PNNL

Abstract

In this paper, we report on the synthesis, characterization, and use of ruthenium oxide (RuO2) doped with a secondary metal (M2) to enhance electrochemical activity and stability for the electrocatalytic oxidation (ECO) of biomass-derived wastewaters. We used different electrochemical methods such as cyclic voltammetry (CV), electrochemical surface area (ECSA), and Tafel analysis as well as physical characterization such as grazing incidence X-ray diffraction, X-ray photoelectron spectroscopy, and scanning electron microscopy to understand how the introduction of M2 affects electrochemical performance. Our results show that including an M2 improves the ECO performance regardless of the composition of the electrolyte. Specifically, we saw increase in ECSA, which could be due to enhanced charge transfer for the pH ranges evaluated. Furthermore, the introduction of organic compounds in wastewater generated during the hydrothermal liquefaction of food waste affected the ECO performance differently, depending on M2, the electrolyte composition, and anodic half-cell potential, highlighting the need to properly control the reaction conditions when testing and characterizing the electrocatalysts under different reaction regimes.
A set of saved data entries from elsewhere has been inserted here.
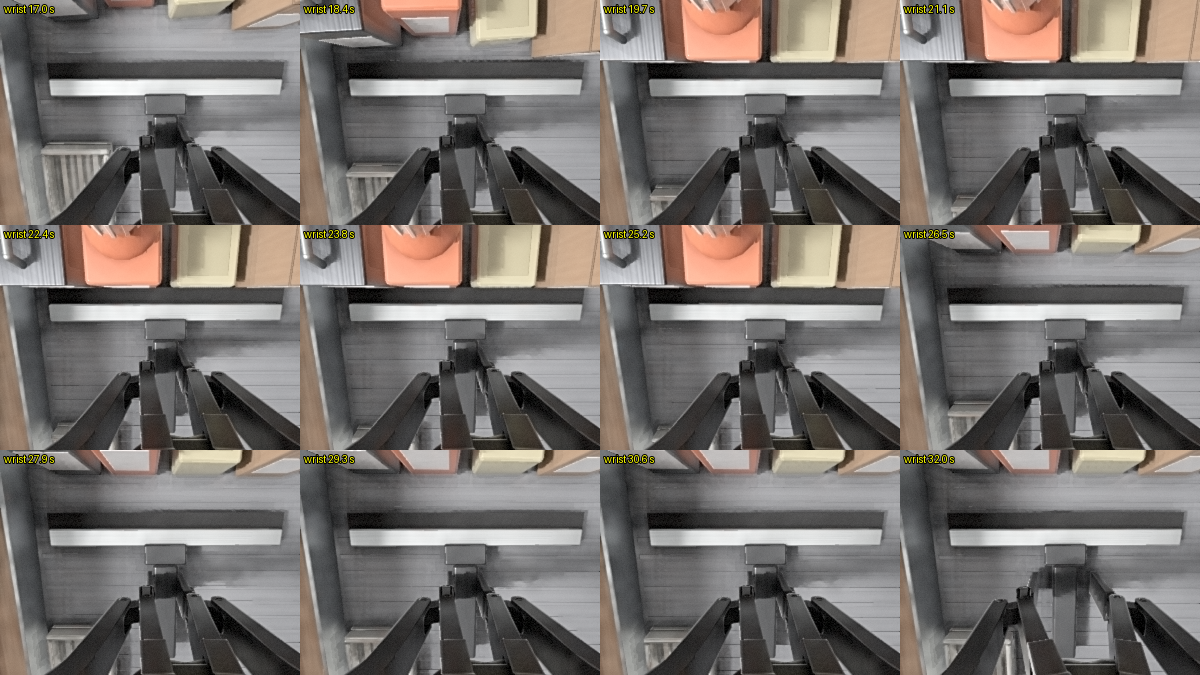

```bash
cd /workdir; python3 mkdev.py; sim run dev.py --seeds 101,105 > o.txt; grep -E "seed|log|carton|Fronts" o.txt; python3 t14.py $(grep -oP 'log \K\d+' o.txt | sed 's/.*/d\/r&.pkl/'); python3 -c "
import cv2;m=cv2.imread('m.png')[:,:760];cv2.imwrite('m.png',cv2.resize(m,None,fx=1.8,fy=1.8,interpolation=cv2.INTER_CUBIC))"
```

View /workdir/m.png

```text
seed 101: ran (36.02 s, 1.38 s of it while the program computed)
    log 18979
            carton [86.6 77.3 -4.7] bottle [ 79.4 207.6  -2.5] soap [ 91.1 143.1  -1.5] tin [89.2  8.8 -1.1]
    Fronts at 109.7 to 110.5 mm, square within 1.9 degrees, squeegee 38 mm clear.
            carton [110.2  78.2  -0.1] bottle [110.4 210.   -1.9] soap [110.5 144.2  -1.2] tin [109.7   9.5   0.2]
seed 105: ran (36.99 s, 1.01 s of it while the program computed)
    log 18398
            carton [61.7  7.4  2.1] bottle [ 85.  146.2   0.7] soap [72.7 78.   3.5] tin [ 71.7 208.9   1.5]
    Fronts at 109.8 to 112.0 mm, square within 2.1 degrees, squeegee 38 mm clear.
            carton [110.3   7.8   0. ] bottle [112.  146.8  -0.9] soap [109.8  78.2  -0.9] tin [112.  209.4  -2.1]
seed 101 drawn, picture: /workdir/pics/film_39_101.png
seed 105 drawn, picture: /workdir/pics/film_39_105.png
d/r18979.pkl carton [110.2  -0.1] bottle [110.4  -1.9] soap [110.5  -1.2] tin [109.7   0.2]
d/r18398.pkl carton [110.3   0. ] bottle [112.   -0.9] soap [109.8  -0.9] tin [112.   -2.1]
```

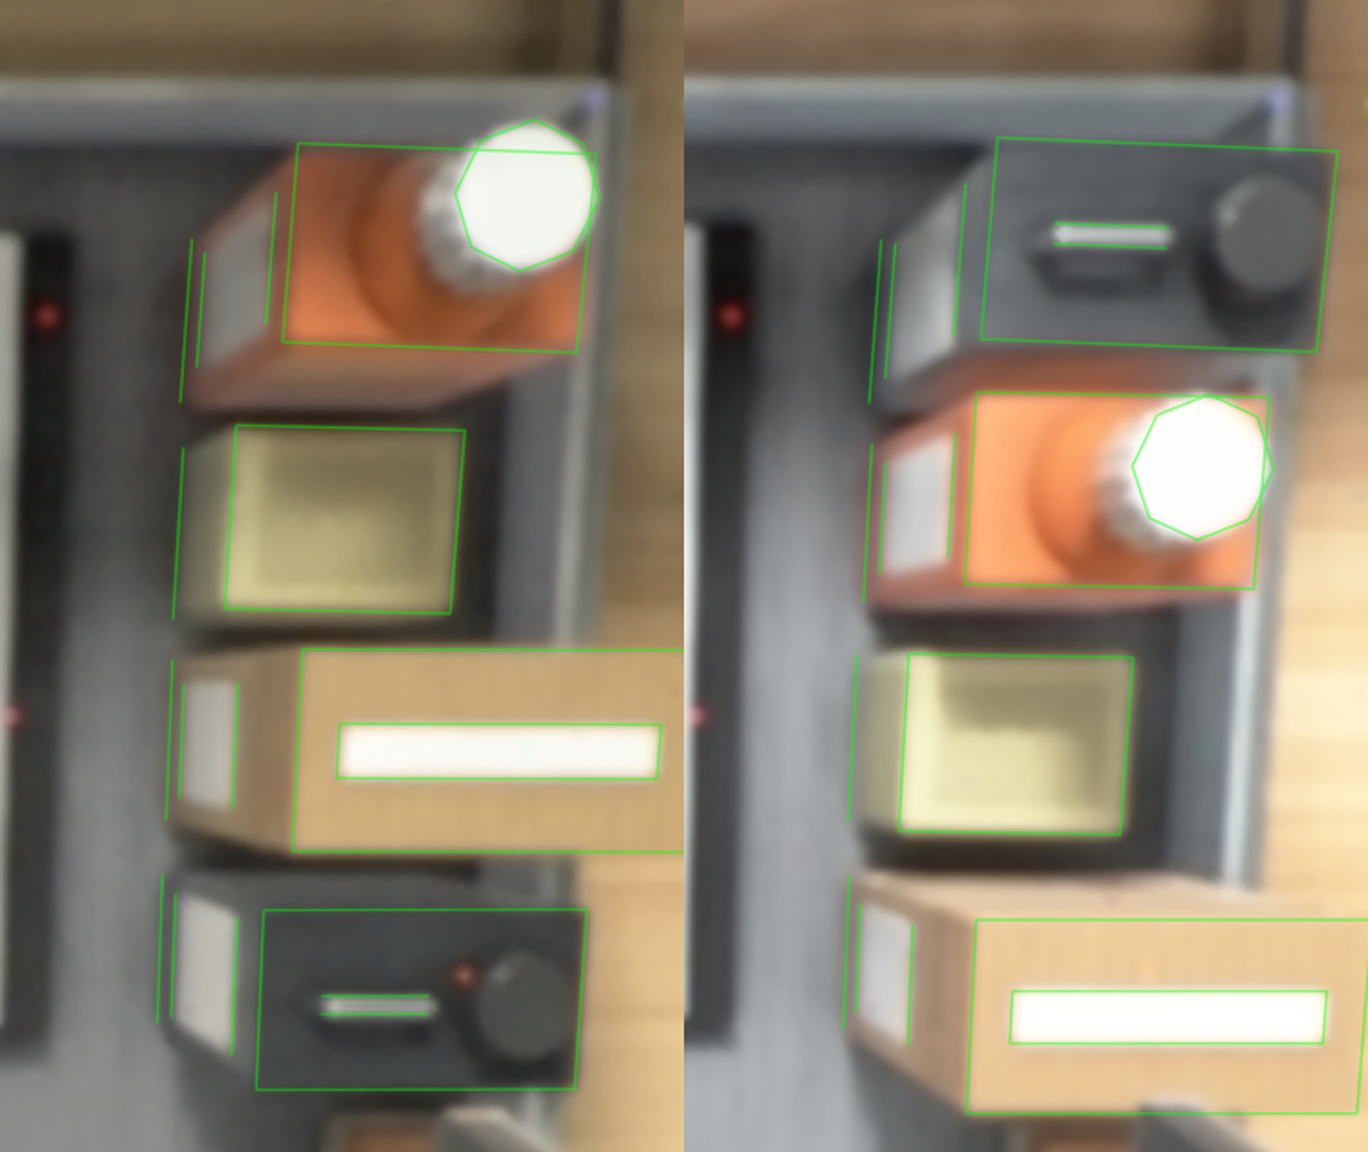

We developed an in situ electrocatalytic benchmarking protocol, Boruah – Lopez-Ruiz – Strange (BLoRS), to quickly assess if the presence of M2 improves the ECO performance; thus, saving time and resources in ex situ characterization, testing, and product analysis. This foundational work provides the basis for characterization and benchmarking of electrodes of the ECO of organic compounds.